In September, shortly after the GOP released the initial framework for its so-called middle-class tax plan, multiple independent analyses revealed that millionaires would reap the greatest benefit, both as a share of the entire tax cut and as a percentage of their income.
The public narrative quickly shifted to the tax plan being a giveaway to the wealthy, and opinion polling revealed the plan was unpopular. So when House leaders unveiled formal legislation on Thursday, they made sure to highlight a provision that maintains a top rate of 39.6% for those reporting income of $1 million or more.
It’s a clever talking point that may temporarily provide political cover, but it is not a game-changer. The nation’s most affluent families tend to earn their money in different ways than the rest of us, and the House bill either creates or retains special loopholes for those types of income that dramatically water down the effect of the 39.6% rate. This is not breaking news. Tax writers are fully aware of this.
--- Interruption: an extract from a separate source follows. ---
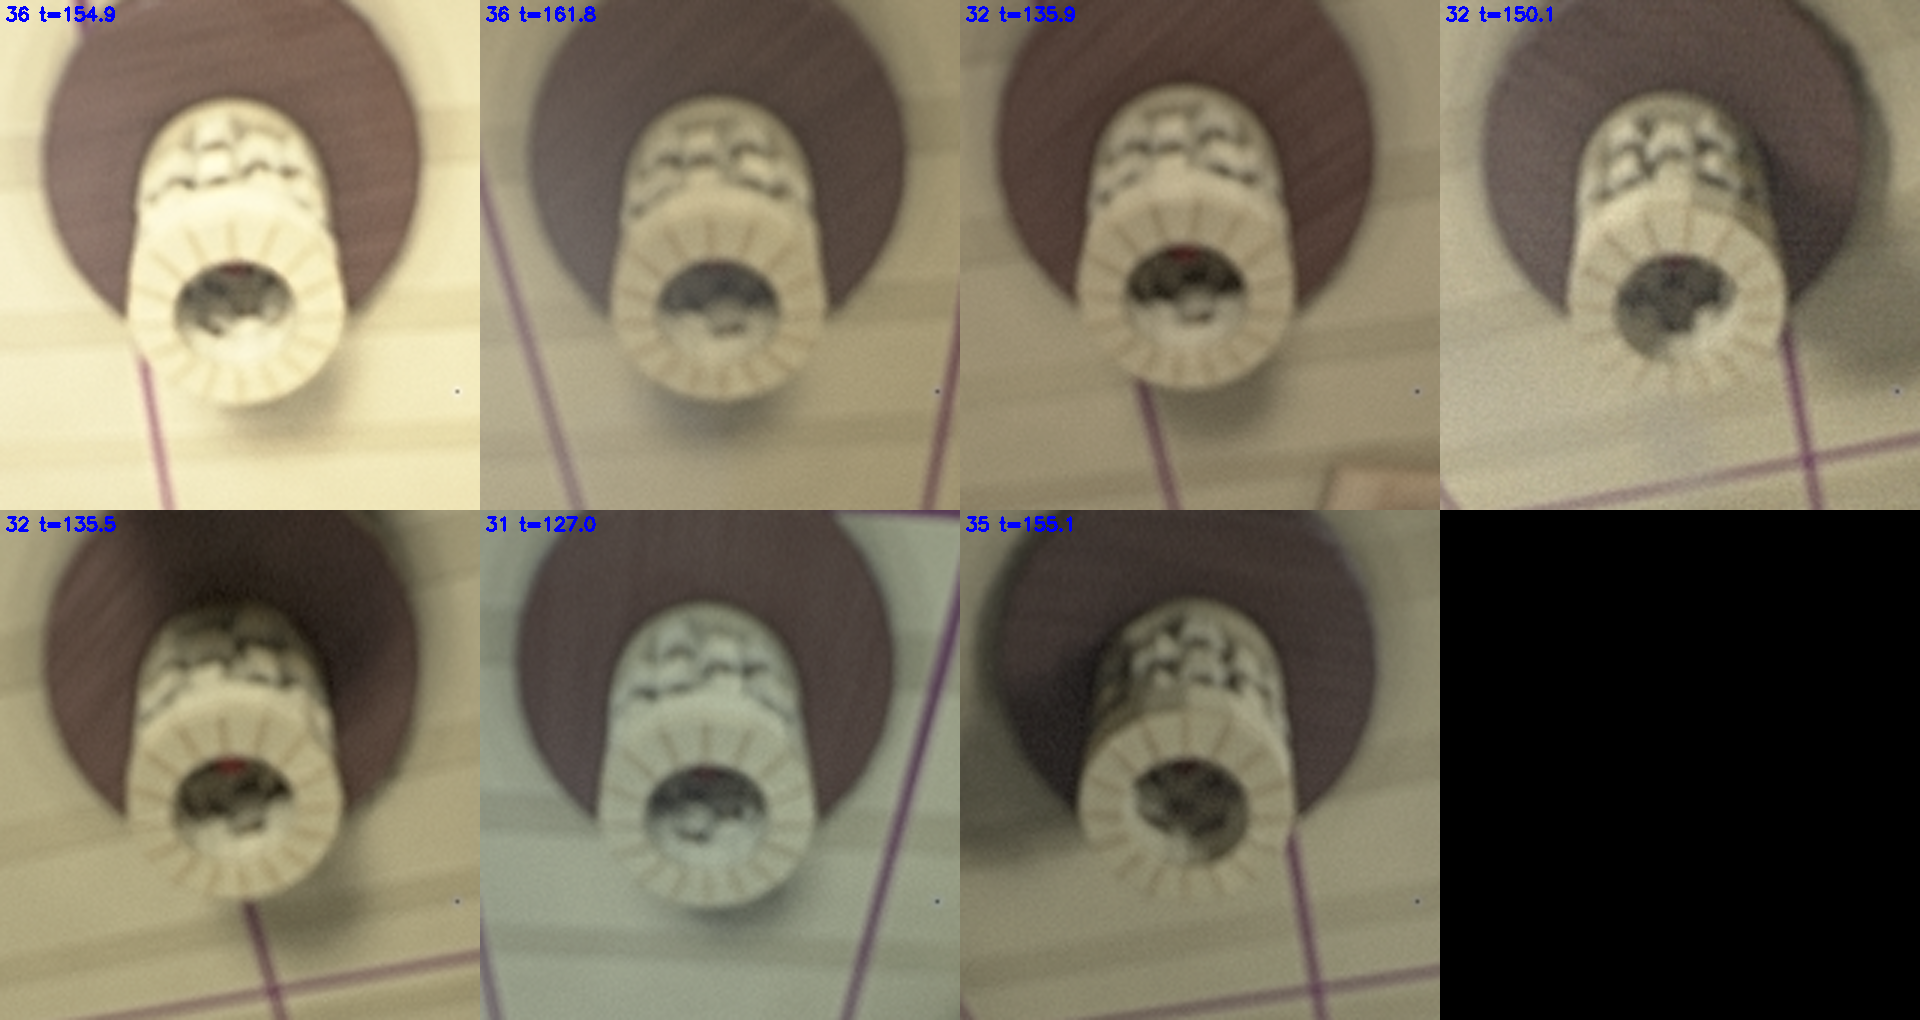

Under current law, the top tax rate on most investment income (capital gains and dividends) tops out at just 23.8%—far below the 39.6% rate applied to salaries and wages. This preference for income earned from investments over ordinary wages is the reason Warren Buffett, as he says, pays a lower tax rate than his secretary. The House tax plan leaves this loophole in place. As long as this loophole remains untouched, it will make little difference to wealthy investors whether the top ordinary income tax rate is 35%, 39.6%, or any other level because that rate will not apply to investment income. If lawmakers genuinely wanted to signal to the public that they intend to focus on the middle class, they would have closed this controversial loophole.
Instead, tax writers created more special carve-outs for the highest-income households that make the 39.6% top rate seem far less significant by comparison. Most notably, the plan eliminates the estate tax, which only the wealthiest 0.2% pay, as the first $11 million in wealth is exempt from the tax. The sole reason for repealing this tax is to shower more tax benefits on the wealthy. The legislation also dramatically reduces tax rates for corporations and other highly profitable businesses, and repeals the backstop Alternative Minimum Tax (AMT), which ensures that high-income taxpayers pay at least some basic amount of tax, no matter how many loopholes their accounts helped them find. All these provisions would offer an enormous windfall to the nation’s wealthiest families, despite a 39.6% top rate being left in place for salaries and wages.
House leadership essentially has chosen to answer public concerns about inequities in our current tax system by making them much worse, but in ways that can be difficult for everyone except tax accountants and analysts to understand.
Consider the proposed top rate of 25% that would apply to most types of business profits. Business owners would pay rates of no more than 25% on their income, while their employees would still be subject to rates ranging up to 39.6%. This creates a clear inequity and special tax preference for the types of income earned by the most affluent taxpayers. Business income, which makes up around a quarter of the earnings of the nation’s millionaires, is another reason House leaders were so quick to abandon their plan to cut the top tax rate on salaries and wages: precisely the types of income that millionaires are less likely to rely upon.
There likely won’t be much outcry over the top tax rate staying at 39.6%, even among wealthy special interests who are pushing for tax reform, because they’ve already succeeded in ensuring that the House proposal will include enough loopholes to stop that top tax rate from applying most of the time.
My colleagues at the Institute on Taxation and Economic Policy produced an analysis of the September framework, which would have cut the top rate to 35%, and found that the share of the overall tax cut going to millionaires would have fallen by less than 2 percentage points, from 58.6% to 56.8%, if that top rate cut had been left out while the other tax cuts for the wealthy remained intact.
The unfortunate truth is that this so-called millionaires’ tax is little more than a talking point developed to assuage public concern about income inequality and a tax plan that could make it worse by substantially boosting the after-tax income of the wealthiest Americans.
Alan Essig is the executive director of the Institute on Taxation and Economic Policy.